HTC Magic – Android 1.6
1.1 Specification
The HTC Magic uses a Qualcomm® MSM7200A™ running at 528 MHz with a 3.2″ TFT-LCD flat touch-sensitive screen with 320×480 HVGA resolution.
1.2 Plain CPU Tests (no timer)
The Magic needs 3ms to clear the screen and using transparent 8bit images is the best choice for drawing the background (about 16ms or 60fps). Using a sprite sheet for animated sprites doesn’t need much more CPU power than drawing a single frame sprite (1.3ms compared to 1.4ms). The cpu consumption while drawing 8 sprites compared to 1 sprite is linear so the “8x sprite”-test returns an expected result (“24bit image” + “anim sprite” x 8 = “8x sprite + bg”).

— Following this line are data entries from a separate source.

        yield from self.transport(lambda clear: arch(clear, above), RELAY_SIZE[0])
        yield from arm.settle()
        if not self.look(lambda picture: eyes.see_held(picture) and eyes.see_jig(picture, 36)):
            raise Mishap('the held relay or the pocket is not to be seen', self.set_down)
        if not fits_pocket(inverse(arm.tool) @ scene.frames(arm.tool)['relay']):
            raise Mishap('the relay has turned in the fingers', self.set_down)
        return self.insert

The resulting frame rate of about 29fps looks quite ok.
1.3 Timed Tests
The minimum timer resolutions is about 10ms which would give us about 100fps = ok. The first surprise is the clearRect test: 43ms or 23fps – for just clearing the canvas. With 3ms needed to clear the internal canvas this results in about 40ms for updating the actual screen = 25fps (ah ok. maybe minimum display frame rate). Let’s see what the other tests tell us. “8bit transparent” background drawing needs 76ms. Hmm, I’ve expected 40ms + 16ms = 56ms. If you update your whole background each frame you’ll have a fps of 13. Looks like you need a better strategy for updating your canvas. The last “8xsprite+bg” test isn’t linear, too. Would have expected 95+8 x 1.3 = 105ms, but it’s 125ms or 8fps. This doesn’t allow smooth animations or object movements…
1.4 Conclusion
The Magic is too slow if you need to update the whole background every frame while drawing some other objects afterwards and expecting a smooth animation or object movement. Redraw only that background area that really needs to be updated.